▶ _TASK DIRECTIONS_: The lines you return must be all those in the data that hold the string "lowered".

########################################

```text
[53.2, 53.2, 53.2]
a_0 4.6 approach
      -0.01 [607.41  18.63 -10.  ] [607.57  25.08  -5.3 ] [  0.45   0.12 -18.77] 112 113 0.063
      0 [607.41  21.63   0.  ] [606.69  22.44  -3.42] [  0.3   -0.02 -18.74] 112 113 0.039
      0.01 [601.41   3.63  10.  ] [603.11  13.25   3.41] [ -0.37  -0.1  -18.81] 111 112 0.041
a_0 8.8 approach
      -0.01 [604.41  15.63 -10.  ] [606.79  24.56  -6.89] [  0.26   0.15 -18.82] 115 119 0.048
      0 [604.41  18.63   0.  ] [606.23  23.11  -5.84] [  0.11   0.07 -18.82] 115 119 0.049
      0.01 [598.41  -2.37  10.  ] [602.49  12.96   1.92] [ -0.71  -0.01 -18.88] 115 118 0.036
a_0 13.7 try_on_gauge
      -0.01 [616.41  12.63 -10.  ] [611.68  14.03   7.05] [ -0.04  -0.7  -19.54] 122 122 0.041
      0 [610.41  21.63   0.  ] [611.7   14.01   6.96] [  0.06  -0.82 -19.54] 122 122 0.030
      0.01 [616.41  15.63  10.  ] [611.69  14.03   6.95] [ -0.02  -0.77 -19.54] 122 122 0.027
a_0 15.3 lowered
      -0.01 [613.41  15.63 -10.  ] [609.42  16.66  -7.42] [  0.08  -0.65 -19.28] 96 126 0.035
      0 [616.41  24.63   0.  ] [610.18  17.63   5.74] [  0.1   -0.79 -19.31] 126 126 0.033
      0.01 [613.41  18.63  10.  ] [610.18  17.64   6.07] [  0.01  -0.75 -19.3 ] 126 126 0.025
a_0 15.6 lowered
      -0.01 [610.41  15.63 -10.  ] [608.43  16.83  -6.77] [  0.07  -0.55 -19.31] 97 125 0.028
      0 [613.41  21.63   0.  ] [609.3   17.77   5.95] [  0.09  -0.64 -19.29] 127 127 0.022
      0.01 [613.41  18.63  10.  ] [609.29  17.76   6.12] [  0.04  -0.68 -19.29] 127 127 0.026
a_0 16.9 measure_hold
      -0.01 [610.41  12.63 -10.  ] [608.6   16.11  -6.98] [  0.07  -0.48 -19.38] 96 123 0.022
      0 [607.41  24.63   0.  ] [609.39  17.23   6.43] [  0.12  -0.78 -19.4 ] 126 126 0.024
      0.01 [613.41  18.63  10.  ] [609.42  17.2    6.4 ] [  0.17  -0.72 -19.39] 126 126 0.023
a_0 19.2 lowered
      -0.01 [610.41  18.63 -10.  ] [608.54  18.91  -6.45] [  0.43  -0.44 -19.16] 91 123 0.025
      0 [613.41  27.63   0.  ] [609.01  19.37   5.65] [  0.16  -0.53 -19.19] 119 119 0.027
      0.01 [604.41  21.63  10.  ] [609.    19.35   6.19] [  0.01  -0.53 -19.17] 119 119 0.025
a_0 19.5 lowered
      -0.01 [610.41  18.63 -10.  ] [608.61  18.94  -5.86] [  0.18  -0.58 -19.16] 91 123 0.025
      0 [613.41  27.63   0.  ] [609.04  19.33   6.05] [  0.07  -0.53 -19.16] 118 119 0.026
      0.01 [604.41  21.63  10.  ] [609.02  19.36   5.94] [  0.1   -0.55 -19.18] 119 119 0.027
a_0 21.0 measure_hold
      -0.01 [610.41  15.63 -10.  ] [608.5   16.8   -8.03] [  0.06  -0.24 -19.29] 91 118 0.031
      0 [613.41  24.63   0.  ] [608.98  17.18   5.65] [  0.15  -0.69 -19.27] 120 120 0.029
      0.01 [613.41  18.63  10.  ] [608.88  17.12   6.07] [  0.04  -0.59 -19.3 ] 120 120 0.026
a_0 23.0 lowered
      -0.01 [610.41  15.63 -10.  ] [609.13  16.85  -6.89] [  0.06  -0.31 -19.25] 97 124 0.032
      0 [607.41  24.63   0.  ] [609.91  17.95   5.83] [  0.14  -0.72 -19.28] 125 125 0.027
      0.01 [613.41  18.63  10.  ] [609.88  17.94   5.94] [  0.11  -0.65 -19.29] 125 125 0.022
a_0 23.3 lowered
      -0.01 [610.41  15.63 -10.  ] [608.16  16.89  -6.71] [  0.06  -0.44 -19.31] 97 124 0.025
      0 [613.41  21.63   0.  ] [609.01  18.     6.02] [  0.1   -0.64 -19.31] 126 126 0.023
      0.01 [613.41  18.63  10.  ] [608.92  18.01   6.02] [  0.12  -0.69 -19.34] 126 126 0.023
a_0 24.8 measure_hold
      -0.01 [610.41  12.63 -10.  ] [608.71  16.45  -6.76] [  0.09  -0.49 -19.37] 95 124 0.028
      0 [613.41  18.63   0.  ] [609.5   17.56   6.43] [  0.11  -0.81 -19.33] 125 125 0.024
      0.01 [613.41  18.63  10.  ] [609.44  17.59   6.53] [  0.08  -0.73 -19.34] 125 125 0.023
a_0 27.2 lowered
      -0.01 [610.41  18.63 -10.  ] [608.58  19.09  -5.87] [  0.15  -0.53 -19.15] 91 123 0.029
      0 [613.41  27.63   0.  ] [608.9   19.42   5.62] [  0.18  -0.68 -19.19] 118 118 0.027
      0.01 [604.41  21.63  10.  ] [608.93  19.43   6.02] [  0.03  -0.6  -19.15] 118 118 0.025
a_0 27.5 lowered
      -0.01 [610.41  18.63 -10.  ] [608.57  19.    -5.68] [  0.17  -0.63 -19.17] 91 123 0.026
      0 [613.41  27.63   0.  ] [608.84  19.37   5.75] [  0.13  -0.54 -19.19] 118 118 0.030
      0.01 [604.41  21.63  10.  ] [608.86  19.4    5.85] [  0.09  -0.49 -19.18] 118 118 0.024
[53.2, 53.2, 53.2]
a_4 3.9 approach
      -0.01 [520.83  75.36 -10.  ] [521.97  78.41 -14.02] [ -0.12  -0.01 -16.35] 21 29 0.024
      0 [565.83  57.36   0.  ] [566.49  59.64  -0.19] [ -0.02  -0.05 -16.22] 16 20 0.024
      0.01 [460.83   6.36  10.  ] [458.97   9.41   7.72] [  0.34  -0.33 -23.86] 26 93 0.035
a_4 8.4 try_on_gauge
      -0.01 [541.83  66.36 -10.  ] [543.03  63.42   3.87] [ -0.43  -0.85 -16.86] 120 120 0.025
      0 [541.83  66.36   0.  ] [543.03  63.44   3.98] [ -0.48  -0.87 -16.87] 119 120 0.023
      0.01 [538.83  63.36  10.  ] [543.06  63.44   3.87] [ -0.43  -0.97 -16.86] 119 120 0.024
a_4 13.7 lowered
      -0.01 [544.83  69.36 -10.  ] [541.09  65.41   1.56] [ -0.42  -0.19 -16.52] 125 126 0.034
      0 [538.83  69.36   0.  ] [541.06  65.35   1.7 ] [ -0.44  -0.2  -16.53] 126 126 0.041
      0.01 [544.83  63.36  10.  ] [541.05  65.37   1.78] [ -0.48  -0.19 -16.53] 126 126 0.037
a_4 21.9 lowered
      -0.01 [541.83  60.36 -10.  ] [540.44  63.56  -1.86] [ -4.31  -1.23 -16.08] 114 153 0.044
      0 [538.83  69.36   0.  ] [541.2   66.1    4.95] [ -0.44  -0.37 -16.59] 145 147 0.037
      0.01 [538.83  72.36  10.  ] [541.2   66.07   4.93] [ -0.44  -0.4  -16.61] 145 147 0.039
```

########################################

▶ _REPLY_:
a_0 15.3 lowered
a_0 15.6 lowered
a_0 19.2 lowered
a_0 19.5 lowered
a_0 23.0 lowered
a_0 23.3 lowered
a_0 27.2 lowered
a_0 27.5 lowered
a_4 13.7 lowered
a_4 21.9 lowered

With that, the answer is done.